The report does not offer many concrete suggestions for how to implement transformational learning or what changes it would mean for existing curricula. It seems that they mean to provide an overarching vision that will help shape global health citizens.

MedEd Portal

Wednesday, November 24th, 2010

On the MedEd Portal homepage, the first featured publication is a submission from our Department of Medicine colleagues, Dan Alford, Angela Jackson, and Jane Liebschutz (with Ben Siegel from Pediatrics).

Their publication, Prescription Drug Abuse: An Introduction, started as a two-hour lecture for internal medicine residents. After receiving evaluations, they enhanced the presentation with PowerPoint slides and references. For submission to peer review, they included learning objectives and lessons learned.

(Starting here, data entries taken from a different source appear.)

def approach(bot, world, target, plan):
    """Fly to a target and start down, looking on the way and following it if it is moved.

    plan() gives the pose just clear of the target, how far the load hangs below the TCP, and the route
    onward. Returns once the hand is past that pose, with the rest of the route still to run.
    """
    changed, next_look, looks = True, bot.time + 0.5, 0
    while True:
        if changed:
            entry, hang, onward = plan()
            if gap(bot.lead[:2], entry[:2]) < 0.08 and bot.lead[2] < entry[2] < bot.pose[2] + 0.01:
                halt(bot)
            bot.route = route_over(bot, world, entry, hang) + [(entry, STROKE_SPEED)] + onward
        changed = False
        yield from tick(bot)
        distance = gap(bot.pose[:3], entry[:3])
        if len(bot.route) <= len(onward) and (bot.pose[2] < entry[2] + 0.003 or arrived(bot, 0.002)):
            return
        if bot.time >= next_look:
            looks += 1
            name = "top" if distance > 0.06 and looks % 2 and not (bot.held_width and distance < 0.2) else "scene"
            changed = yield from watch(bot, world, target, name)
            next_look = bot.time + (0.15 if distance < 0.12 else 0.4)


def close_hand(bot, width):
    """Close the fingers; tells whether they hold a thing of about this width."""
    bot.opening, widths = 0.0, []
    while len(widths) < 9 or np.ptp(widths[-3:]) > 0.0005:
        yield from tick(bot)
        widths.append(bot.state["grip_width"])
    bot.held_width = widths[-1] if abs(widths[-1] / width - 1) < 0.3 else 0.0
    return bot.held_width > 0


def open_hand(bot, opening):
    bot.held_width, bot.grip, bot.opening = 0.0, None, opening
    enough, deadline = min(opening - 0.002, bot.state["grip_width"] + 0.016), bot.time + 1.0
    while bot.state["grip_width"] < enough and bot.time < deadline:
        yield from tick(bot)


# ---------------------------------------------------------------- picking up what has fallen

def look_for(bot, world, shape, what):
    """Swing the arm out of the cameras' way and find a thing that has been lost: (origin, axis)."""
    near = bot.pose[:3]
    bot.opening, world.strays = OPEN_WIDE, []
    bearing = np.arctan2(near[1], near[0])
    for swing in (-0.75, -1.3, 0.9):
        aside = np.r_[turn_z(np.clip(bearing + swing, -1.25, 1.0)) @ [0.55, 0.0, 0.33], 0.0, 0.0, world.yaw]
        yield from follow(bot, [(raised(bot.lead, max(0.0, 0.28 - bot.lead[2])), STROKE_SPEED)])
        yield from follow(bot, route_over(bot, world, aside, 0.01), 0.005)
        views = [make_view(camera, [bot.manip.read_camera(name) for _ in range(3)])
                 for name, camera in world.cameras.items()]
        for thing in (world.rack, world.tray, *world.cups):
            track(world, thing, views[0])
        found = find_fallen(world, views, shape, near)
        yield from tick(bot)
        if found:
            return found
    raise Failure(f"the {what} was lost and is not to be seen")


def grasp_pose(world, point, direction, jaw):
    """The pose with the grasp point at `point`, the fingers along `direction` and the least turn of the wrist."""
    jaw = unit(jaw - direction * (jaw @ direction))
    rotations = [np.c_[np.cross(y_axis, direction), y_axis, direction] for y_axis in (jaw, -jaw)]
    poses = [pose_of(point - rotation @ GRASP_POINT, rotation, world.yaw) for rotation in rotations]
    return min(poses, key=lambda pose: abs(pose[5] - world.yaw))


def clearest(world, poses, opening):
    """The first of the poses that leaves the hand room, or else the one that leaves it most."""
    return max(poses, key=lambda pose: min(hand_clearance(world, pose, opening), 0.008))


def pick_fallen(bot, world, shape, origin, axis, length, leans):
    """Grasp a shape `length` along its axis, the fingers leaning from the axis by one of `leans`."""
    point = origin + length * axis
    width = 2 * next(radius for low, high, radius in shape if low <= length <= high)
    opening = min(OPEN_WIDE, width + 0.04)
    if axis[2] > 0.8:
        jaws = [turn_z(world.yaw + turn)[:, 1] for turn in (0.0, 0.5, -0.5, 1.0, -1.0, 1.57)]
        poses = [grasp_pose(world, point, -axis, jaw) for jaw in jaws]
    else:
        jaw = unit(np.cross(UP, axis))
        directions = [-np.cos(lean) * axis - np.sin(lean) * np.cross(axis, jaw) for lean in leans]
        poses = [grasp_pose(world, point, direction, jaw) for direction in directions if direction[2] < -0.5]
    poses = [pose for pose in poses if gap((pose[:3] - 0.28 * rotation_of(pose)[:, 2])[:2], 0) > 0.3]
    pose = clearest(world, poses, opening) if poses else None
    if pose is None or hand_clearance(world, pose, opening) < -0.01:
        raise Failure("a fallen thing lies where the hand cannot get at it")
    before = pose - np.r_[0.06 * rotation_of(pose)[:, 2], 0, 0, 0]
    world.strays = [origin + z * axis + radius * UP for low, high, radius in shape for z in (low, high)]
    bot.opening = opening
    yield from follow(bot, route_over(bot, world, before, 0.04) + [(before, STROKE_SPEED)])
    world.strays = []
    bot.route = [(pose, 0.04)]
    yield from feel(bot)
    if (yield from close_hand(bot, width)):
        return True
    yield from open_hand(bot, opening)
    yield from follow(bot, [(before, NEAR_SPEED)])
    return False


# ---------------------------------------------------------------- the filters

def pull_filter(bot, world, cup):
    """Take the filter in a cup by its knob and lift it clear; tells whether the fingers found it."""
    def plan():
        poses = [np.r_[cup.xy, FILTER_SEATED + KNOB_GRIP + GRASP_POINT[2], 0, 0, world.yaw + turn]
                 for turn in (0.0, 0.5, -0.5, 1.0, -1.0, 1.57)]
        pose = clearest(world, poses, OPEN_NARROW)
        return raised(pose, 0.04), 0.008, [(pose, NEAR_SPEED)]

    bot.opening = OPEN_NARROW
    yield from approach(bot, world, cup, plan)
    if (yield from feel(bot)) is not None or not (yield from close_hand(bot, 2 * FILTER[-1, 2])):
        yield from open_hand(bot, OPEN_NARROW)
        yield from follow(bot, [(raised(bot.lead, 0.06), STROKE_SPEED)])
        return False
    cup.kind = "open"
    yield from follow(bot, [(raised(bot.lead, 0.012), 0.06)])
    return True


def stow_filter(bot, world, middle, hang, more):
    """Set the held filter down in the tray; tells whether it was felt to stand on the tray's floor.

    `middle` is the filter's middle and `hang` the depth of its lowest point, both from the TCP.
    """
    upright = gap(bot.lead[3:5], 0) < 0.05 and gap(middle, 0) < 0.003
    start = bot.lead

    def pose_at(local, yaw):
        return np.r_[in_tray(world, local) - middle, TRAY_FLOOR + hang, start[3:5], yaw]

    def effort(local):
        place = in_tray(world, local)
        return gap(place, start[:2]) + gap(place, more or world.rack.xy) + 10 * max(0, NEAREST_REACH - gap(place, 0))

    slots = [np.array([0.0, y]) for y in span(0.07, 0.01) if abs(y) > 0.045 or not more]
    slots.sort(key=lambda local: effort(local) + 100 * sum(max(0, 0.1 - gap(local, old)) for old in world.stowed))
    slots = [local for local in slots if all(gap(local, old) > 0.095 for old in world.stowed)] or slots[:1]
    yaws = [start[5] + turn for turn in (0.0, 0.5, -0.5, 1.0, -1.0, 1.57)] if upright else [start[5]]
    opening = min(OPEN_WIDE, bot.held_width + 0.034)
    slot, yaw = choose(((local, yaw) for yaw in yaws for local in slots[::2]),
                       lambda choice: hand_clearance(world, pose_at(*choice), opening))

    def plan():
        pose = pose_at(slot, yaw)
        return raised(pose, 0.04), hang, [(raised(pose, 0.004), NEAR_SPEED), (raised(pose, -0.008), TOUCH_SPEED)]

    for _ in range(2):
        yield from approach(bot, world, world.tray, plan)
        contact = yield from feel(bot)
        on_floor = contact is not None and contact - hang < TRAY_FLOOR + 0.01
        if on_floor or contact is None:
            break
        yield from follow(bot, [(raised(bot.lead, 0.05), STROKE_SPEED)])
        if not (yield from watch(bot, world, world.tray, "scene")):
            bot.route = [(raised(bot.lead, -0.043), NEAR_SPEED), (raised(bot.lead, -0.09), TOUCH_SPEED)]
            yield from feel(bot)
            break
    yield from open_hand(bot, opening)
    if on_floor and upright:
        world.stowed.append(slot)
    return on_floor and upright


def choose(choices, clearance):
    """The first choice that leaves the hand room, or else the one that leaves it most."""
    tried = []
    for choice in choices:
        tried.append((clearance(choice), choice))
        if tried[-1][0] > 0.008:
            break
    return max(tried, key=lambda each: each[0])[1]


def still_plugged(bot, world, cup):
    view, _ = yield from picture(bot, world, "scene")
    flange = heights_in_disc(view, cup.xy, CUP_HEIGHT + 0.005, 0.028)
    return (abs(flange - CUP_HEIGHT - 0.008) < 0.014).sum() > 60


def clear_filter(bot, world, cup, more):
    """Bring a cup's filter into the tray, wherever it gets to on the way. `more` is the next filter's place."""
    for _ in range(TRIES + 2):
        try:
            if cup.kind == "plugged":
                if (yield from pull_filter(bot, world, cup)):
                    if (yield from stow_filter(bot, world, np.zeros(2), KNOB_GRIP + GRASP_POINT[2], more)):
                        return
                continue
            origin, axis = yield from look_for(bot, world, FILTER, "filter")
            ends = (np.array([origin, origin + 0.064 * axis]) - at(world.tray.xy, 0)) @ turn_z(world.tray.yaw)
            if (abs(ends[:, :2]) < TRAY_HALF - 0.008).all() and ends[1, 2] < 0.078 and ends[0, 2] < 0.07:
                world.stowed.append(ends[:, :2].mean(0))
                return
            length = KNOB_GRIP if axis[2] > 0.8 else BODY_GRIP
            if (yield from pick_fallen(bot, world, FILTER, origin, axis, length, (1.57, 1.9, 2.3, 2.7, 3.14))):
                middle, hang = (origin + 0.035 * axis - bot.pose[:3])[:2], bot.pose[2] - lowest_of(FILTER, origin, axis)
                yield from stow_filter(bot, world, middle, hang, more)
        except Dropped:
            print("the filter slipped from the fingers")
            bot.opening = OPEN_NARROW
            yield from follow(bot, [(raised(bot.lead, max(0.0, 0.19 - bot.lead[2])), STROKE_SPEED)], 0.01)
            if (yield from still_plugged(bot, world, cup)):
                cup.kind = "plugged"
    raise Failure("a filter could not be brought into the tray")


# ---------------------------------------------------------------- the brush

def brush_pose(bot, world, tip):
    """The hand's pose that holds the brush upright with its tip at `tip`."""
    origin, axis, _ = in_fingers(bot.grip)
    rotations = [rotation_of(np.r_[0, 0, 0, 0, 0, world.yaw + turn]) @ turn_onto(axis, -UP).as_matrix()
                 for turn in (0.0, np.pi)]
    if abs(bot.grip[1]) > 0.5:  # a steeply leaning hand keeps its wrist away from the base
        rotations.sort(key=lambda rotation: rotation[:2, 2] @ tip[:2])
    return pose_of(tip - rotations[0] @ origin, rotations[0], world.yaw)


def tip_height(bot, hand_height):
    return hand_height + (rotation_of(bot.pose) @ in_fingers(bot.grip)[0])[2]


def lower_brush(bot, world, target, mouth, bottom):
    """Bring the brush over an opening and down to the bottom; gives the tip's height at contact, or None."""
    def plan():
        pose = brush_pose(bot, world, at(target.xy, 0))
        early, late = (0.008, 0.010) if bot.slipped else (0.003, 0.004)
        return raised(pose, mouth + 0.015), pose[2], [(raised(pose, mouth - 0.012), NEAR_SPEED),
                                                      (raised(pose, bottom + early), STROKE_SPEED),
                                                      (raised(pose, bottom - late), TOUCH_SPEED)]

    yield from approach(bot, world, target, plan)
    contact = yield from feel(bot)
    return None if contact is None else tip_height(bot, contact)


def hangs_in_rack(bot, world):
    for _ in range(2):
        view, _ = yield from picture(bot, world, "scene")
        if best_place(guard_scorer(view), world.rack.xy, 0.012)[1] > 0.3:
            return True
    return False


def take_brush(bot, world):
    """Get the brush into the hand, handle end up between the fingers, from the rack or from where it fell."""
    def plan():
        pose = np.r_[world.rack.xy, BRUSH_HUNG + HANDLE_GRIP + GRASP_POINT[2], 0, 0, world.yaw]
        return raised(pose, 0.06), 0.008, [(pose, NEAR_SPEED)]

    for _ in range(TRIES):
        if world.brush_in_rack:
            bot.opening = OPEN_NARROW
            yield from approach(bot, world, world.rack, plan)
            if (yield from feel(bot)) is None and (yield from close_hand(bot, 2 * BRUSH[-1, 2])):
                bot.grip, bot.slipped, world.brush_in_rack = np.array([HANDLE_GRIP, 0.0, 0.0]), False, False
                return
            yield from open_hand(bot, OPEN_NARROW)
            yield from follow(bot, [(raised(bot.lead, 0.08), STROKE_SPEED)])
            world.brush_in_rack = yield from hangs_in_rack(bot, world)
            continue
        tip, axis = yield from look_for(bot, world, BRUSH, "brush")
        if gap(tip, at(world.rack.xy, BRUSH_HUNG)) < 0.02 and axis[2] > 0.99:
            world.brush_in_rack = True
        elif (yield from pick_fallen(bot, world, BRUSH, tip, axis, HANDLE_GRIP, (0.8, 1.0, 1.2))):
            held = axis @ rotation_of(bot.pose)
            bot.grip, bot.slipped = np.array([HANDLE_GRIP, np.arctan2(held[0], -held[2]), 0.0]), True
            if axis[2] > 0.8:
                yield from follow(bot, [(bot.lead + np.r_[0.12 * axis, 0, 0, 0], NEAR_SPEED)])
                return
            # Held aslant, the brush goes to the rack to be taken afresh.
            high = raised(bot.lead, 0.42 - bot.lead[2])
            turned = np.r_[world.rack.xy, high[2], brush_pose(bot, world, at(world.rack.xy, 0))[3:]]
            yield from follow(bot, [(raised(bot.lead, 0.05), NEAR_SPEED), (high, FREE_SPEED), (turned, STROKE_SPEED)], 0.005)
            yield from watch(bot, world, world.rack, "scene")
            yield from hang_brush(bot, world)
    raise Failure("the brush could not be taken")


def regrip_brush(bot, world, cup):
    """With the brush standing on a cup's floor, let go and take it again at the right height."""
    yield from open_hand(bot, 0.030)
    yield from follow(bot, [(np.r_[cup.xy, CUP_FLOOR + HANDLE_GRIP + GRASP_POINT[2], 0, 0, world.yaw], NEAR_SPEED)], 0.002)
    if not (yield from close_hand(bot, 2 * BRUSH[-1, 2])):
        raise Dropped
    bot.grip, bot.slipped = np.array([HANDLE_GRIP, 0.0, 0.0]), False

The Faculty Development Seminar series will include a presentation on how to publish educational scholarship using MedEd Portal. It is scheduled for Monday, December 13 at noon in Evans 118. The on-line database is also a helpful source for ready-made and tested teaching materials.

Your First Patient

Wednesday, November 10th, 2010

We know from Mary Roach's oddly cheerful book, Stiff, that human cadavers play an unseen but important role in everything from bullet testing to automobile safety. Of course, cadavers are also central to medical education. Learning anatomy by dissecting an anonymous body is a rite of passage for future doctors.

It's also an expensive ritual. As medical imaging technology improves, some medical schools are seeking to replace live dissection with computer simulation. One school in Indiana is going in the opposite direction. They are integrating dissection into the entire curriculum by making the cadaver a doctor's first patient.

As reported in the Chronicle of Higher Education, students at Indiana University Northwest meet relatives of the deceased to gain a fuller picture of how the person lived, not just how she died. The students learn a more holistic approach to medicine, applying the lessons of their histology class to the tissues they examined.

For their part, the family members gain insight into their family's health history. The husband of one donor plans to attend the graduation of the students who dissected his wife. This approach models not only good pedagogy, but also good clinical practice.